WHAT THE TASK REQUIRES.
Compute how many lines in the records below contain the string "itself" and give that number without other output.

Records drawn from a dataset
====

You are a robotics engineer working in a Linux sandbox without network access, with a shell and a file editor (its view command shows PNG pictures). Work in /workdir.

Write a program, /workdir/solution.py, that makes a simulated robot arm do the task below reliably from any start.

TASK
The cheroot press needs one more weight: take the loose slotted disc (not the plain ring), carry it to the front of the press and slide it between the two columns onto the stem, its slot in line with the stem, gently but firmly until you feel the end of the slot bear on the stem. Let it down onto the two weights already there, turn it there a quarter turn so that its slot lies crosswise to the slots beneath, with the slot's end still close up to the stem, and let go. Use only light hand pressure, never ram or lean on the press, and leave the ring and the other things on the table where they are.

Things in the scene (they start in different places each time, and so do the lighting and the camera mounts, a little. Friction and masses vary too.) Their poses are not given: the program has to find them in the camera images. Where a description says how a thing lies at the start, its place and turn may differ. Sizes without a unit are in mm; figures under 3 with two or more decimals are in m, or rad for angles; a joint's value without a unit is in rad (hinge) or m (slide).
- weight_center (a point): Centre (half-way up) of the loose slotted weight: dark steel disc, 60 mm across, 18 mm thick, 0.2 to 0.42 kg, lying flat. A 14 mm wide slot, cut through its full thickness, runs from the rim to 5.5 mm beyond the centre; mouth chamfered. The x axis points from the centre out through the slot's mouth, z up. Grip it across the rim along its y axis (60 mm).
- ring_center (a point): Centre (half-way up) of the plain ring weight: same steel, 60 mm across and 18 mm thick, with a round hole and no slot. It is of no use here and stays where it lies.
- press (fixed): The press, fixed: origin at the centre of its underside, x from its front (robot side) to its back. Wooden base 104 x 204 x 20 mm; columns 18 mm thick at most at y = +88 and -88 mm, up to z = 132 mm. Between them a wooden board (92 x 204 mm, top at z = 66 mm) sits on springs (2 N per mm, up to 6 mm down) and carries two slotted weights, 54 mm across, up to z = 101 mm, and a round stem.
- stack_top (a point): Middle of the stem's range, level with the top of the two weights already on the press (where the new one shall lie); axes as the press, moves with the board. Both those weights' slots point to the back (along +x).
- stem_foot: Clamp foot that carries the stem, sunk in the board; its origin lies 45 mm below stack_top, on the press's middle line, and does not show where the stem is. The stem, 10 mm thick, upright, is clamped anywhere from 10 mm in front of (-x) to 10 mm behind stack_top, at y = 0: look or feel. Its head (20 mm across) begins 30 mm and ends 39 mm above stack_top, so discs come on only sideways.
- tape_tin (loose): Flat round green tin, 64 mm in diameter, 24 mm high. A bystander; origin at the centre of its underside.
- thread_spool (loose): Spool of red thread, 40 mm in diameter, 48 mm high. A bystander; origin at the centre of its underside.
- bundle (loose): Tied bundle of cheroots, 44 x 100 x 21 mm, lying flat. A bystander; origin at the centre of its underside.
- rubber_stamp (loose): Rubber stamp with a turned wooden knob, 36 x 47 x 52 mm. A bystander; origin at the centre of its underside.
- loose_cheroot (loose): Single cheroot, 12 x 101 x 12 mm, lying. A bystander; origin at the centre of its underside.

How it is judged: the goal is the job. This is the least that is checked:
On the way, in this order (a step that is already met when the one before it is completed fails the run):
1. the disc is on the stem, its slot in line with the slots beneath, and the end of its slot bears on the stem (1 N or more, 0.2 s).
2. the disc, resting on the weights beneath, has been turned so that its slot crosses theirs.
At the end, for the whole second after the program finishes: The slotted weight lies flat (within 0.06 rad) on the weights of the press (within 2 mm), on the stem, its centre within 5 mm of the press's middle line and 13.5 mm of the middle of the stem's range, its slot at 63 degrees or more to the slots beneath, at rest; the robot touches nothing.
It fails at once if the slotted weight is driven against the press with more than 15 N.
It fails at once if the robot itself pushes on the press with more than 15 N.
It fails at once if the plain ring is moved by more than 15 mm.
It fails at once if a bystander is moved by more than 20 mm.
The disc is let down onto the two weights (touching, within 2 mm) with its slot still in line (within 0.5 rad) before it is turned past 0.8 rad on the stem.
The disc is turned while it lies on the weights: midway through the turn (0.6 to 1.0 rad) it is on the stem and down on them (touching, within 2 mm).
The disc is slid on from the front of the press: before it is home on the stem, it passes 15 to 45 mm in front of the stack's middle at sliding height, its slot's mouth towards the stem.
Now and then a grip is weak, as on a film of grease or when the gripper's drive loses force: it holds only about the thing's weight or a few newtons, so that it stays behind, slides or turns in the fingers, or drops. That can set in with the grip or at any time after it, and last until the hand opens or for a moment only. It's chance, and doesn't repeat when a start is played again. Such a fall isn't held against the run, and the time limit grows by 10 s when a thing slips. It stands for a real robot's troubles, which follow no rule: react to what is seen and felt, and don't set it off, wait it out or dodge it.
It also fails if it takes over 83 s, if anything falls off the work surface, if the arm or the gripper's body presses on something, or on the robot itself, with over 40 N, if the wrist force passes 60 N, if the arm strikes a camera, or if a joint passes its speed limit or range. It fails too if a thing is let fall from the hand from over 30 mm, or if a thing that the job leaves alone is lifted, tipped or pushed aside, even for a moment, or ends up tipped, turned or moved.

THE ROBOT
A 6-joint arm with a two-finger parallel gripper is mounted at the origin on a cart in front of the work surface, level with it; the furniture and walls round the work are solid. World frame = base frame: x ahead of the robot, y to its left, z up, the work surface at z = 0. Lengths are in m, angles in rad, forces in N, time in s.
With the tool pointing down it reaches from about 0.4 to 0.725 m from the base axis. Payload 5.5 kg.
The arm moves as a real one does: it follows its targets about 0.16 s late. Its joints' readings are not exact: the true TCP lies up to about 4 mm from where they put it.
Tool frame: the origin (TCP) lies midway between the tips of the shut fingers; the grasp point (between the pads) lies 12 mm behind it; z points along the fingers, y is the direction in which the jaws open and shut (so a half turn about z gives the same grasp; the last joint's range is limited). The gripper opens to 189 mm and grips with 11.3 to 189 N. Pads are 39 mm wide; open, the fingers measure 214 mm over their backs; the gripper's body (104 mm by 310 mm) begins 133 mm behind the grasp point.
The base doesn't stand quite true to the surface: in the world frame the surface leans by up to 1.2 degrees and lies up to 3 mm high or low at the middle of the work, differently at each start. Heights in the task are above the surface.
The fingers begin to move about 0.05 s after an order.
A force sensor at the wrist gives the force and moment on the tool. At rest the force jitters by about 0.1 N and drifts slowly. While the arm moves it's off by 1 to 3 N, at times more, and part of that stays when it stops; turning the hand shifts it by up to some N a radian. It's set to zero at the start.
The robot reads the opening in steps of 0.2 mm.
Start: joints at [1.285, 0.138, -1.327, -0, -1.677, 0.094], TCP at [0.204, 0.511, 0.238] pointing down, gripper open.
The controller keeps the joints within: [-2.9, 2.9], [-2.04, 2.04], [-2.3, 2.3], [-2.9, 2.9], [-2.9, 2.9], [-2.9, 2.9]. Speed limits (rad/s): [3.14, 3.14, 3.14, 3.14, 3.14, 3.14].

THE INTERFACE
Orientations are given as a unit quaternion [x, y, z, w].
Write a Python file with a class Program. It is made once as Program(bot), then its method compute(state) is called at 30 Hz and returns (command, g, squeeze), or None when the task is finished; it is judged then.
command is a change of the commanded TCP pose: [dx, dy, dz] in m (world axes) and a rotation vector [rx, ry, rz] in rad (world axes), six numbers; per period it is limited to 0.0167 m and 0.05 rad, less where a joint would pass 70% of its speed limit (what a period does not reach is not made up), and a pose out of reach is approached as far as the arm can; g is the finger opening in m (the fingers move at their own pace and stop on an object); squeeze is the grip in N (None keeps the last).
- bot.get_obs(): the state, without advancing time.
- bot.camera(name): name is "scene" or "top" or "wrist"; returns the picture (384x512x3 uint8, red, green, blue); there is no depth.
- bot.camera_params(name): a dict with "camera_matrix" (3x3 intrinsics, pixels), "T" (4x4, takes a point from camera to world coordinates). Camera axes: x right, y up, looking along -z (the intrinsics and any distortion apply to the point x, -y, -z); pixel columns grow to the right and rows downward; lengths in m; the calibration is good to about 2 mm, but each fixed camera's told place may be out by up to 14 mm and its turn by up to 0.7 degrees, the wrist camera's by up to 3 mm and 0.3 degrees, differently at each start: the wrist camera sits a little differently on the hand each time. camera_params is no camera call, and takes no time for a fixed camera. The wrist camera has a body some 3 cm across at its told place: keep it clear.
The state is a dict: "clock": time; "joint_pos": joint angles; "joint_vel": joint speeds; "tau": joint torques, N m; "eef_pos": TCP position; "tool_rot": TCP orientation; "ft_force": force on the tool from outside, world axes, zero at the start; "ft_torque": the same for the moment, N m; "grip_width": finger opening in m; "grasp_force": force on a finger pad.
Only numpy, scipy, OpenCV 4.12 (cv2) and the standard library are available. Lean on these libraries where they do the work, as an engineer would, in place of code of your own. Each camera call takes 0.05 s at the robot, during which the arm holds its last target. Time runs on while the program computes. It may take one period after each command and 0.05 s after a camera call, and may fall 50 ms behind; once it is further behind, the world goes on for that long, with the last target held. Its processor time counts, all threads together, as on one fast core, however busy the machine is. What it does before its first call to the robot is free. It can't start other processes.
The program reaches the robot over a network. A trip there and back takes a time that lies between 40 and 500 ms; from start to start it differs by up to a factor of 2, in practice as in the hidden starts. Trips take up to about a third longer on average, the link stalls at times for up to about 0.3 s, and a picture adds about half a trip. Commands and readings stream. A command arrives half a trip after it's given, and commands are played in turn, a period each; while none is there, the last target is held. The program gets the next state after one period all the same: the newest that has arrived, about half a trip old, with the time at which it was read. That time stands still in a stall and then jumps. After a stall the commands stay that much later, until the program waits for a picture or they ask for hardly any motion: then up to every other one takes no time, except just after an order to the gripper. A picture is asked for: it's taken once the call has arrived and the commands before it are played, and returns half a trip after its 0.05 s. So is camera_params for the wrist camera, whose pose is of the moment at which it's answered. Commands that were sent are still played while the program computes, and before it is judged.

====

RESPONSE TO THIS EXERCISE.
2